17. The electrical switching device according to claim 16, wherein said first switching contact piece has an outer lateral surface and an end facing said second switching contact piece, said outer lateral surface of said first switching contact piece at said end facing said second switching contact piece being accessible from a radial direction.

18. The electrical switching device according to claim 16, wherein said first switching contact piece has an end facing said second switching contact piece and protruding beyond said fluid flow guiding device.

19. The electrical switching device according to claim 16, wherein said first switching contact piece is a bolt-shaped switching contact piece.

20. The electrical switching device according to claim 16, wherein said first switching contact piece is bolt-shaped, said second switching contact piece is bushing-shaped, and said fluid flow guiding device guides a fluid flow around said bolt-shaped first switching contact piece to said bushing-shaped second switching contact piece.

21. The electrical switching device according to claim 16, wherein said fluid flow guiding device and said first switching contact piece are movable.

22. The electrical switching device according to claim 16, wherein said fluid flow guiding device is disposed at a fixed angle relative to said first switching contact piece.

23. The electrical switching device according to claim 16, wherein said first switching contact piece is hollow at least in sections.

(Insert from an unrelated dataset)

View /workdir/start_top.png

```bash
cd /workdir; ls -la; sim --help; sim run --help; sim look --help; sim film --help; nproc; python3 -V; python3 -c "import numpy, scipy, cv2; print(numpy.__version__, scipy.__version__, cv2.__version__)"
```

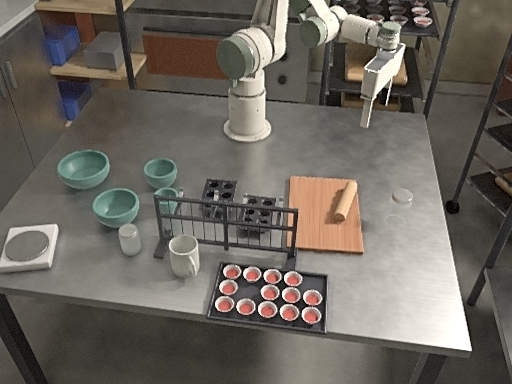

24. The electrical switching device according to claim 16, wherein a fluid flow is guided both inside and outside said first switching contact piece.

25. The electrical switching device according to claim 16, wherein a fluid flow traverses a wall of said first switching contact piece.

26. The electrical switching device according to claim 16, wherein said flow duct delimited by said first switching contact piece and said fluid flow guiding device has a substantially ring-shaped cross section.

27. The electrical switching device according to claim 16, which further comprises a shielding hood of said second switching contact piece, said shielding hood having an opening being blocked by said fluid flow guiding device in a contact-connected state of said switching contact pieces.

28. The electrical switching device according to claim 16, wherein said first switching contact piece has an erosion-resistant region being free of radial overlapping by said fluid flow guiding device.

29. The electrical switching device according to claim 16, wherein said switching contact pieces have end sides, and said switching contact pieces are displaceable relative to one another with said end sides situated opposite one another.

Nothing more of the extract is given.